Hardwire installation is required for parking mode. The included kit handles standard 12V vehicle power; battery drain protection cuts off at 11.8V, which prevented battery issues on our test vehicle during week-long airport parking.
App and cloud experience
The Botslab Pro app received a major redesign in mid-2025 that resolved the worst of the earlier complaints. Pairing the camera over 5 GHz Wi-Fi is now reliable on iPhone 15 and recent Android phones; the older slow 2.4 GHz handshake is no longer the default. Video review pulls clips quickly enough for casual checking; full downloads still take time because of file sizes.
The cloud streaming feature (requires the 4G module and the subscription) works for live remote viewing and incident notification. It is not a complete replacement for in-vehicle storage; treat it as supplementary to the local microSD recording, which remains the system of record for any insurance claim.
Driver assistance and the in-app warnings
ADAS features include lane departure, forward collision, and a stop-sign reminder. The accuracy is in the same range as the OEM mid-tier cameras: useful as a backup attention prompt, not as a primary safety system. Disable the warnings for the first week or you will be jumpy until the false-positive rate settles in your normal routes.
The driver fatigue monitor on the cabin channel checks eyelid behaviour; in our testing it triggered appropriately on simulated yawns and head-bobs. It does not replace adequate rest, but it is a reasonable backup for long-haul drivers.
Long-term reliability and warranty
Two-year warranty in the US; longer in some EU markets. We saw no failures across six months, but consumer dash cams routinely fail in the third year as the sensors and capacitors age. For fleet use where uptime matters, the OEM-tier cameras (Thinkware, BlackVue) have stronger support contracts and shorter replacement cycles.
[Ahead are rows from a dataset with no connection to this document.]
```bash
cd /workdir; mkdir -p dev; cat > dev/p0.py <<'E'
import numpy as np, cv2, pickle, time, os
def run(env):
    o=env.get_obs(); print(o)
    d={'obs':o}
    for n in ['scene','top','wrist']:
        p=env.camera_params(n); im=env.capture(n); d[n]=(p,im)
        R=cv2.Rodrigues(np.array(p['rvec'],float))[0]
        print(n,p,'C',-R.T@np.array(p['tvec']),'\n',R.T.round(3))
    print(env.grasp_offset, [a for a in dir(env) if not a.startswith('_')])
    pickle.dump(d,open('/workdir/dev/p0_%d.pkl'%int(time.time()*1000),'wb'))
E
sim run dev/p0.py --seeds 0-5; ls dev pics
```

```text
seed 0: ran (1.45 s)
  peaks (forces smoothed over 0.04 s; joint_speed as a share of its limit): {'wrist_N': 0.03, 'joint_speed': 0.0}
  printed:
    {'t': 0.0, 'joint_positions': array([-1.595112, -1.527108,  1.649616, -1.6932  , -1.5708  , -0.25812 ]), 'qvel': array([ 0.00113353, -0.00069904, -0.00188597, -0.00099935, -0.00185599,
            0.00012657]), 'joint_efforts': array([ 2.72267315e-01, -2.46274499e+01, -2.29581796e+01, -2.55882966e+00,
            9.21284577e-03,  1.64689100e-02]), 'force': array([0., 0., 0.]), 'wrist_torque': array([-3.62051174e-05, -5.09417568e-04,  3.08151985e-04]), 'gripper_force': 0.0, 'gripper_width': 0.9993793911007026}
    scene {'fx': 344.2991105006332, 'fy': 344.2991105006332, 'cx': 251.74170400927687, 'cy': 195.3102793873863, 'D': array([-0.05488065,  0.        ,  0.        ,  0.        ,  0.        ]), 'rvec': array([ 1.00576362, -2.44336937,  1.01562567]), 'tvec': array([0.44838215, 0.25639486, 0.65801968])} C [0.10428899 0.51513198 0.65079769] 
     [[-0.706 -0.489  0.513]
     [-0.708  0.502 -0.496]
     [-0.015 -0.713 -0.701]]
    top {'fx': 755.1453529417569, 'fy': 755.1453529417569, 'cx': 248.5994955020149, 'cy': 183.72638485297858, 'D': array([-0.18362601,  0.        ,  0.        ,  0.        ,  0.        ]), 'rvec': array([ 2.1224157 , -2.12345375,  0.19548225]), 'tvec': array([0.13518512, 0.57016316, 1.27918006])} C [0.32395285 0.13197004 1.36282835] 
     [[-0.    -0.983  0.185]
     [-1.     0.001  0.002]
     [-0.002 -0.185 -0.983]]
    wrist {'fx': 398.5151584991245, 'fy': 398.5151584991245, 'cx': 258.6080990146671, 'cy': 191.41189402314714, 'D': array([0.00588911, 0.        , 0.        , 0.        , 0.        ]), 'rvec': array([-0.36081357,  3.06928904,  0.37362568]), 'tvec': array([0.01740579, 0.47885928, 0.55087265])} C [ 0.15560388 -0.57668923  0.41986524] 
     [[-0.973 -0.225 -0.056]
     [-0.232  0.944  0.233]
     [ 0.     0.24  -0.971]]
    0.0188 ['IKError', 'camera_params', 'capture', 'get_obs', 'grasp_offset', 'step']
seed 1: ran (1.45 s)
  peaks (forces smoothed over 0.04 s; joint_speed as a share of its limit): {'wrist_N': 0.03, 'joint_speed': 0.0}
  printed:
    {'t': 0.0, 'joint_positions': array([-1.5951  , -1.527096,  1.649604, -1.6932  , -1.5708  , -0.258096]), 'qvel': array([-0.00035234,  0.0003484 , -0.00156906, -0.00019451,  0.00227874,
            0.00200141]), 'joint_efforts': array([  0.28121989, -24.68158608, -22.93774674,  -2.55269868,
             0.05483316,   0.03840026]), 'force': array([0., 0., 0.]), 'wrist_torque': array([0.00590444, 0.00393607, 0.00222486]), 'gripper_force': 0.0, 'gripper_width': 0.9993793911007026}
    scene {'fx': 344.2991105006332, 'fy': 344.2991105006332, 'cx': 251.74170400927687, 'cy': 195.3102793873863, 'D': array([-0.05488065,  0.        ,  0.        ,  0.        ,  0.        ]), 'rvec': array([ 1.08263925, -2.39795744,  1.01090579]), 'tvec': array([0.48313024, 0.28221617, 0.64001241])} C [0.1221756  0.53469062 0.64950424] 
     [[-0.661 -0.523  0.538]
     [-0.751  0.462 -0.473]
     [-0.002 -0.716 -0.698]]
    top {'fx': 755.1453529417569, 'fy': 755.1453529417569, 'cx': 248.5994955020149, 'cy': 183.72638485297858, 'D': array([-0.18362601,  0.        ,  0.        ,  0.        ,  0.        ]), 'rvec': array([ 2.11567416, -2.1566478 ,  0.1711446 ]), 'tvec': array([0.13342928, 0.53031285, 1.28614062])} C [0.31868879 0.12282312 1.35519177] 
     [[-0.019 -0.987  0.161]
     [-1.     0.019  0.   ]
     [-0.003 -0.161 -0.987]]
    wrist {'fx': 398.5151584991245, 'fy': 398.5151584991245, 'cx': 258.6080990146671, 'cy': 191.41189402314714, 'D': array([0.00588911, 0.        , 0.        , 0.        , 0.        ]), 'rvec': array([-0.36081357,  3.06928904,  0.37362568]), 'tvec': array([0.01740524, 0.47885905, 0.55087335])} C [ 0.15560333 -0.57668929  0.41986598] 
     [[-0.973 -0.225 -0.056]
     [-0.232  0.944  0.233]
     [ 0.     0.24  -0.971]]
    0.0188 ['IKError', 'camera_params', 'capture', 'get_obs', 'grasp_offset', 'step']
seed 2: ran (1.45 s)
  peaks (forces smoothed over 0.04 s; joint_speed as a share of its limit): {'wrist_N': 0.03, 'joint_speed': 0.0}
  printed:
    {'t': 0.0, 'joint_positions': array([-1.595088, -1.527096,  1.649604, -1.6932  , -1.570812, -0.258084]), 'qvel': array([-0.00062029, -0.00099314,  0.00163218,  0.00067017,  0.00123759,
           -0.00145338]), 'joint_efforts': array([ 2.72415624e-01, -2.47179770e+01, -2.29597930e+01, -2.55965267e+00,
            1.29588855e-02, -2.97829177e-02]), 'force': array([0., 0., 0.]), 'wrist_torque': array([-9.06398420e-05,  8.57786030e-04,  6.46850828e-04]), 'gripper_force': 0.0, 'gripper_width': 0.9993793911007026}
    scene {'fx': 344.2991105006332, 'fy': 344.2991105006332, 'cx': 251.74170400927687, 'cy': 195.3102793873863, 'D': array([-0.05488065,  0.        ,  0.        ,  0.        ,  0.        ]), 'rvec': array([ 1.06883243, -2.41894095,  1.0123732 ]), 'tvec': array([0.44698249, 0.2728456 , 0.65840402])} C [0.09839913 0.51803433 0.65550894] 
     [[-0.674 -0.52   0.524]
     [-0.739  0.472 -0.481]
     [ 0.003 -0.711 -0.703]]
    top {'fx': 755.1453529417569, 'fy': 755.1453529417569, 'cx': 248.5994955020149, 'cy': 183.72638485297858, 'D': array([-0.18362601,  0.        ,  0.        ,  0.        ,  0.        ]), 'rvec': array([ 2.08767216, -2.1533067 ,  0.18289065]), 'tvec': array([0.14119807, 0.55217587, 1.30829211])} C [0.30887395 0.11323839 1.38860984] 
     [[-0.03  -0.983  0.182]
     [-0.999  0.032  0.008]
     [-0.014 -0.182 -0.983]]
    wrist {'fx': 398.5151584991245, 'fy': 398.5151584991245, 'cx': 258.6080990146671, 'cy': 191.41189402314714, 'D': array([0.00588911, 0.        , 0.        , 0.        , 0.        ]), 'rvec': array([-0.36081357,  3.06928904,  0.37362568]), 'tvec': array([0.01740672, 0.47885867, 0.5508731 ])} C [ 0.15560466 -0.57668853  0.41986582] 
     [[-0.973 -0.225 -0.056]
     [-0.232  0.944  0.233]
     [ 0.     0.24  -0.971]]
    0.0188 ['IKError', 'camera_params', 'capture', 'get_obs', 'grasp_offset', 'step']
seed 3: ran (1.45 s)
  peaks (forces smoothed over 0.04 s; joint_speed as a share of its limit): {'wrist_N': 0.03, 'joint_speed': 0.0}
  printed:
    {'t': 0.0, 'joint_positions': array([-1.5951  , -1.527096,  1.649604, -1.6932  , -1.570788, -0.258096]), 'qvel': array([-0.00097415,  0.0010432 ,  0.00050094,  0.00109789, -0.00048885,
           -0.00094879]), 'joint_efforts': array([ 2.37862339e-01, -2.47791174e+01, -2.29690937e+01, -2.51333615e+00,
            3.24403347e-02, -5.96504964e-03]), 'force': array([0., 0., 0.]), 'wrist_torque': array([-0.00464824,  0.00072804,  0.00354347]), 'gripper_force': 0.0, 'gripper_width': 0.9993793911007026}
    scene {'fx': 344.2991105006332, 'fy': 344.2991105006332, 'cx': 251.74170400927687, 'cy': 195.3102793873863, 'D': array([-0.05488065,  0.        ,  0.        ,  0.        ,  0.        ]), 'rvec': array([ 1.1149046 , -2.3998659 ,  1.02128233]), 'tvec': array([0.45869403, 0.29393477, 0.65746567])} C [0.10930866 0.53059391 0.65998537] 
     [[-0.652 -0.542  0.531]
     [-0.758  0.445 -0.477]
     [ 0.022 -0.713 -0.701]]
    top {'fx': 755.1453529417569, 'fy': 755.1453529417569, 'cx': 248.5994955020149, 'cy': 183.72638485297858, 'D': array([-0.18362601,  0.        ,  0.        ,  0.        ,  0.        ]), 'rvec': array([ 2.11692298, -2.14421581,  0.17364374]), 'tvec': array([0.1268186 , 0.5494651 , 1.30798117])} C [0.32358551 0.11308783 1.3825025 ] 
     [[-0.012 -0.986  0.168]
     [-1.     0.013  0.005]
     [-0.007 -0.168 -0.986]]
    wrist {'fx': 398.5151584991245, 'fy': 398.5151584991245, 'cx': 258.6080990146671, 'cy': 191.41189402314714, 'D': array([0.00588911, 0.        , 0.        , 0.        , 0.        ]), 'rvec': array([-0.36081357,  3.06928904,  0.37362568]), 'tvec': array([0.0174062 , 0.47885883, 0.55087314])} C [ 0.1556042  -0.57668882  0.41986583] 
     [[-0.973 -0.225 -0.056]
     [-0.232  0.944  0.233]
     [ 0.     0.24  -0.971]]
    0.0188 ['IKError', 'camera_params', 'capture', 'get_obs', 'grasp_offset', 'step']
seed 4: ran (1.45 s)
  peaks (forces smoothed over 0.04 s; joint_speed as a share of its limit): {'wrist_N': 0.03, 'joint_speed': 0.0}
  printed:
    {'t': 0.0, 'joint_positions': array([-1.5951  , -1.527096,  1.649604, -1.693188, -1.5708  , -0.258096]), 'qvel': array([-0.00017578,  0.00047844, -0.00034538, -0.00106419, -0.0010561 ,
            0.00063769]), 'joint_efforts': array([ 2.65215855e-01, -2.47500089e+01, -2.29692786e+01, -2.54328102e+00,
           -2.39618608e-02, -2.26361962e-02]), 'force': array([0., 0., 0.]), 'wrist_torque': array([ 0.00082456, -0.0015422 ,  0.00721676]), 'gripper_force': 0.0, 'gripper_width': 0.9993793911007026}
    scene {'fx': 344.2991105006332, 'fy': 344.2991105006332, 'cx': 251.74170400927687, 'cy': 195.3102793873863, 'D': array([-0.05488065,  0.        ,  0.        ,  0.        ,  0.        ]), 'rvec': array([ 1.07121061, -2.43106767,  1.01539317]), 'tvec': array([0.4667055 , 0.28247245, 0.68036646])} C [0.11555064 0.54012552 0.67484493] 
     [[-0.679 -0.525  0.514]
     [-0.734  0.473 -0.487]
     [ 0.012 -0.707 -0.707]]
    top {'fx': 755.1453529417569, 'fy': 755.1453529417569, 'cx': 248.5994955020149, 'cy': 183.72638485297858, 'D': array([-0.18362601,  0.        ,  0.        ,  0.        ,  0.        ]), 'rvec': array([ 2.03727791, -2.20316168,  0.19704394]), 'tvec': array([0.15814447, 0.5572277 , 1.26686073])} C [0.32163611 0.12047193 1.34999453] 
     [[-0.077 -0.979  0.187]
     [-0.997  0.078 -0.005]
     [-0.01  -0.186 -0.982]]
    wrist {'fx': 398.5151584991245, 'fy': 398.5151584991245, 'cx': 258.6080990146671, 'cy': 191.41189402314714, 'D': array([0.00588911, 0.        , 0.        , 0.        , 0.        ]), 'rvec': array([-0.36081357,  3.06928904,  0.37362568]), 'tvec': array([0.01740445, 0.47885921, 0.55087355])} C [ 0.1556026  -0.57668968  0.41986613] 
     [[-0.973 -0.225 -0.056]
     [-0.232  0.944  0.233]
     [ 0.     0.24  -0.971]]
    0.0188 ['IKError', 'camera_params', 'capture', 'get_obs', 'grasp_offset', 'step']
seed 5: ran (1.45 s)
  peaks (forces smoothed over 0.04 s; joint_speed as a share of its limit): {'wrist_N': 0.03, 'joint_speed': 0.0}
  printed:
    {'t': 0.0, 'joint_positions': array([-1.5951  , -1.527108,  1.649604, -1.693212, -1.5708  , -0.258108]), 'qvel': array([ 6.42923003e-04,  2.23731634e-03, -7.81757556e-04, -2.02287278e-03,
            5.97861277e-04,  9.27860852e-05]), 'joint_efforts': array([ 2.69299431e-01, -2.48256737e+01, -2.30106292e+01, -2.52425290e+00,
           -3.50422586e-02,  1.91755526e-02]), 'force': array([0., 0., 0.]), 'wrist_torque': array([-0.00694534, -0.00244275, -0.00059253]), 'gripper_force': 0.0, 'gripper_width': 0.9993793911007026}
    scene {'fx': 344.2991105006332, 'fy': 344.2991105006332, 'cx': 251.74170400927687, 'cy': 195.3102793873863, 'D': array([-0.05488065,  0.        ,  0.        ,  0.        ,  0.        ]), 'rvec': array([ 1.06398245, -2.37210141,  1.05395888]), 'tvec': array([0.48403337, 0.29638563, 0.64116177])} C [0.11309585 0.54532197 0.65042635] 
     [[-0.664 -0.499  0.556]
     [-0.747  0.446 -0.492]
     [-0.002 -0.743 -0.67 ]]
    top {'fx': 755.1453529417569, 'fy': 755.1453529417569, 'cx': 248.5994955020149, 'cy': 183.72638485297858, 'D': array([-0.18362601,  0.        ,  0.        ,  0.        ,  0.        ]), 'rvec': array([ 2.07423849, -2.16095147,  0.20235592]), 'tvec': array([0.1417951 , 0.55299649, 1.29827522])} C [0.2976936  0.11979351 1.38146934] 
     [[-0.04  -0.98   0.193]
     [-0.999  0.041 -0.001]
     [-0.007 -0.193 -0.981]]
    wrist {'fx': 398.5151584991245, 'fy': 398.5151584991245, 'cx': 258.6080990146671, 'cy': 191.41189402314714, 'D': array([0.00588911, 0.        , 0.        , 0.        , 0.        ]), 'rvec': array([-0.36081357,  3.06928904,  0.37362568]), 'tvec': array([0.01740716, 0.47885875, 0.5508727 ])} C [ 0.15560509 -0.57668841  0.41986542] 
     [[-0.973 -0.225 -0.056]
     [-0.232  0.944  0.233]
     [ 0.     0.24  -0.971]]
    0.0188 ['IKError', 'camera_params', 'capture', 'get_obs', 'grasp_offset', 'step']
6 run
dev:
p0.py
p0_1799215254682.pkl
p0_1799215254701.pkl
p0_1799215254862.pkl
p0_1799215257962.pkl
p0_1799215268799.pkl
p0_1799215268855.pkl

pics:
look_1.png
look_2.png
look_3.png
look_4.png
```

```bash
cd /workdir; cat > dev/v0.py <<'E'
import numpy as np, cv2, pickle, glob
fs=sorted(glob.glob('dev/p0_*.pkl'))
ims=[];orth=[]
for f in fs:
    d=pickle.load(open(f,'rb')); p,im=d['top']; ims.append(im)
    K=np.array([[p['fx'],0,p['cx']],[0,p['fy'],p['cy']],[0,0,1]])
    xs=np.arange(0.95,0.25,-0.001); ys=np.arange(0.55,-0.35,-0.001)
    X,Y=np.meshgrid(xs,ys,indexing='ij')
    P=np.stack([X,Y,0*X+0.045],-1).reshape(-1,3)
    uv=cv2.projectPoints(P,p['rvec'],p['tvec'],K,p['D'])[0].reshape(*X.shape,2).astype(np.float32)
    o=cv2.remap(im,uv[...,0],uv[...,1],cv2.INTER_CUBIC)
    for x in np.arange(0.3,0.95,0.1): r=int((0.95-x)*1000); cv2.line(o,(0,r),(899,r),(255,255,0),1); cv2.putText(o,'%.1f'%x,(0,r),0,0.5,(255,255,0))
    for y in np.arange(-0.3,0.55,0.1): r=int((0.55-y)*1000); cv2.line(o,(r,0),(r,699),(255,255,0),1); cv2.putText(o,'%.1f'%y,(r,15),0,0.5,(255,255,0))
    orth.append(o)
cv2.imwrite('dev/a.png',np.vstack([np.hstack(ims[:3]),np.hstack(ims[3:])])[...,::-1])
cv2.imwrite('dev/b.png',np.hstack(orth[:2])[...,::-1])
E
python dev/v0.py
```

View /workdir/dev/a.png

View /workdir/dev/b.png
MicroSD card health is the other reliability factor. Use a high-endurance card sized to match the camera’s specification, and replace it annually if the camera shows write errors in the app.
At a glance
| Dash cam | Price (2026) | Channels | Best for |
|---|---|---|---|
| Botslab G980H | ~$349 | Front 4K + Cabin 1080p | Personal vehicle, rideshare |
| Thinkware Q1000 | ~$499 | Front 4K + Rear 2K | Quality-first personal use |
| BlackVue DR970X-2CH | ~$699 | Front 4K + Rear 2K | Fleet, premium build |
| Nextbase iQ 4K | ~$599 | Front 4K + Cabin + Rear | Privacy-conscious users |
| Vantrue N4 Pro | ~$329 | Front 4K + Cabin + Rear | Three-channel on a budget |
FAQ
Does the G980H work without the cloud subscription?
Yes. All recording happens locally to the microSD. The cloud subscription only adds remote streaming and notifications; the camera functions fully without it.
Will the cabin channel record in the dark?
Yes, with the IR LEDs active. The footage shows night-vision style monochrome with some reflective ghosting. Faces remain identifiable for security purposes.
How big a microSD card do I need?
128 GB minimum for two-channel 4K plus 1080p. 256 GB or larger if you frequently leave parking mode active for long periods.
Can I run the G980H with the cabin channel disabled?
Yes. The app lets you disable cabin recording while keeping the front channel active. Useful for personal vehicles where cabin recording is unnecessary.
The verdict
The Botslab G980H delivers genuine OEM-adjacent performance at a mid-tier price. The 4K front and 1080p cabin coverage handles daily driving and rideshare use; the parking mode is reliable after the 2025 firmware; the app and cloud work as advertised. Step up to Thinkware or BlackVue for fleet use or three-year-plus reliability expectations. For personal vehicles where the camera serves as evidence in the rare incident, the G980H earns the recommendation.